Лишь один служака резко выделялся своим обращением с заключенными – начальник механического цеха, по фамилии… один мой приятель произносил ее не иначе, как Сволочников. Мой верстак стоял в десяти шагах от его служебного стола, и я мог наблюдать это дитя эпохи без помех. Так и чудилось, что у него пониже подбородка не галстук, а красно-синий индюшачий зоб. Ни на волос не отступал он от инструкции. С нами он цедил слова сквозь зубы, но, звоня по телефону вышестоящим, выпевал сладчайшим тенором: "Это Сволочников вас беспокоит". И улыбался в трубку. В его присутствии другие вольняшки обращались с нами сухо и деловито, а когда он важно удалялся, раскачивая свой красно-синий зоб, переходили на обычный тон. Один вольный высказался о нем так:
– Он не только нас с тобой, он отца и мать продаст…

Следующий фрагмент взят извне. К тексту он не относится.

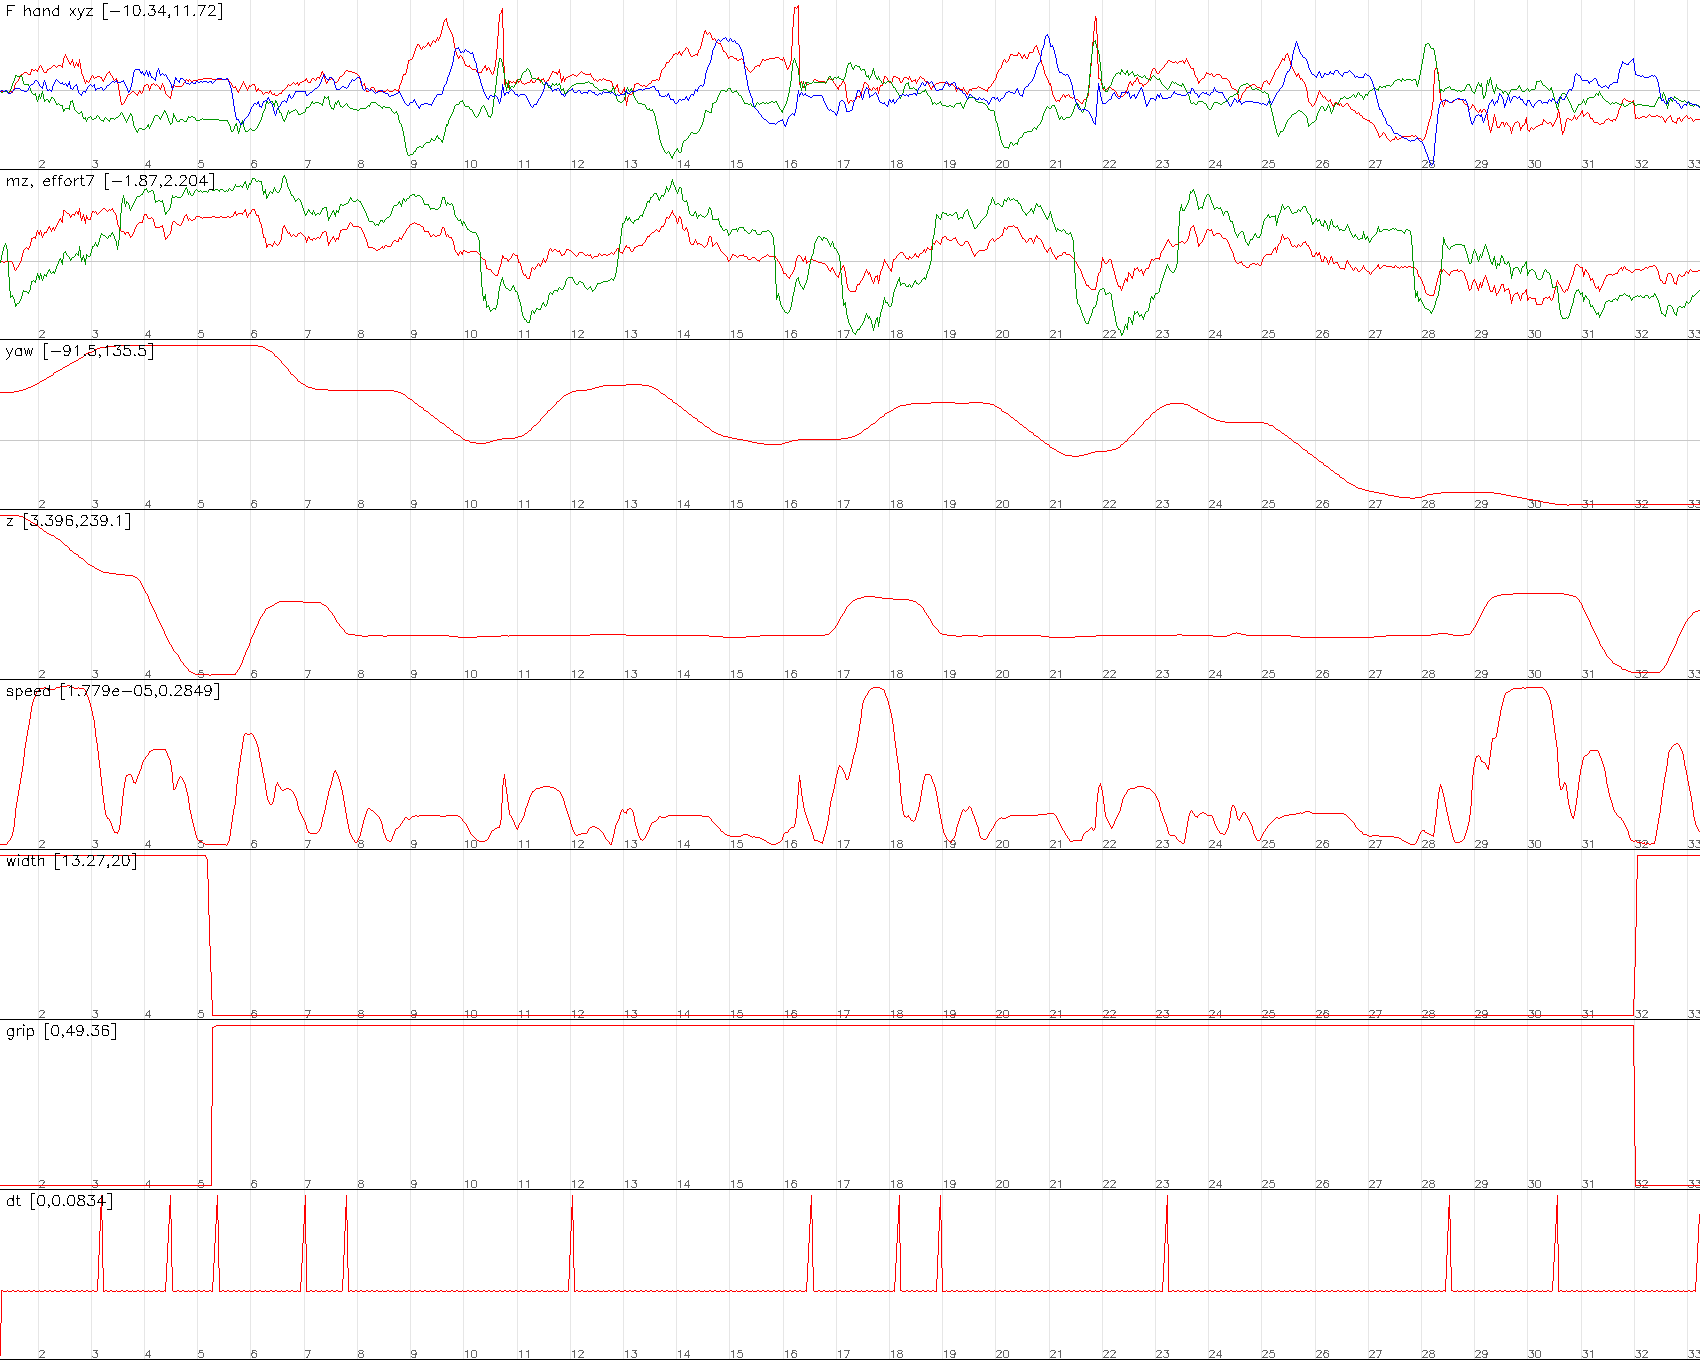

Случаен ли такой тип? Но служили же не одни законченно-плохие, и погибли не одни законченно-хорошие. Сталинизму нужны и беспринципно-послушные человеки, и верующие молодые люди, и ограниченные тупицы, и – правда, не на долгий срок, а лишь до полного использования, – даже очень умные, но не слишком щепетильные люди, годные в секретари, в помощники, в "ученые евреи при губернаторе", как выражались некогда. И больше всего, может быть в подавляющем числе, нужны ему такие, которые в определенных условиях получаются из молодых верующих, когда они становятся пожилыми. Это происходит по гремевшей десятилетиями схеме академика Лысенко – "овес превращается в овсюг", о которой без устали звонили газеты.
В применении к растениям эта теория оказалась вздорной. Но в людской среде нечто похожее возможно. Количественные изменения накапливаются, и однажды после обеда вдруг обнаруживается: лег вздремнуть первосортный золотой овес, а проснулся пошленький овсюг. Характерным свидетельством происшедшей метаморфозы является полная потеря человеком способности к самонаблюдению. Герой Апулея даже в образе осла не терял эту способность и подробно описывал свои превращения. Люди Сталина не замечали в себе ни внешних, ни внутренних перемен.
Не умея наблюдать самого себя, овсюг продолжает с удвоенным пылом утверждать, что он – овес, а сорняк – ты. И чем хуже он видит себя, тем сильнее его убеждение, что единственный, кто вправе его судить – это он сам. Он-то себя знает! Он весь остался самим собой, а кто в этом сомневается, тот сорняк. Действительно, в нем есть еще какие-то черты прежнего овса: он славный человек, он готов насмерть драться за то, что считает своими убеждениями, он работает, не щадя живота своего! И ходит он, выставив вперед свое коммунистическое нутро – то самое, на которое ссылался лейтенант Раменский. Что ж, лейтенант был славный парень. И многие из тех, кто служил в кавалерийских эскадронах обучения, воспитания и охранения масс, были превосходные люди – но сами воспитанные и обученные атмосферой щедро награждаемого идолопоклонства и своим особым, кастовым положением.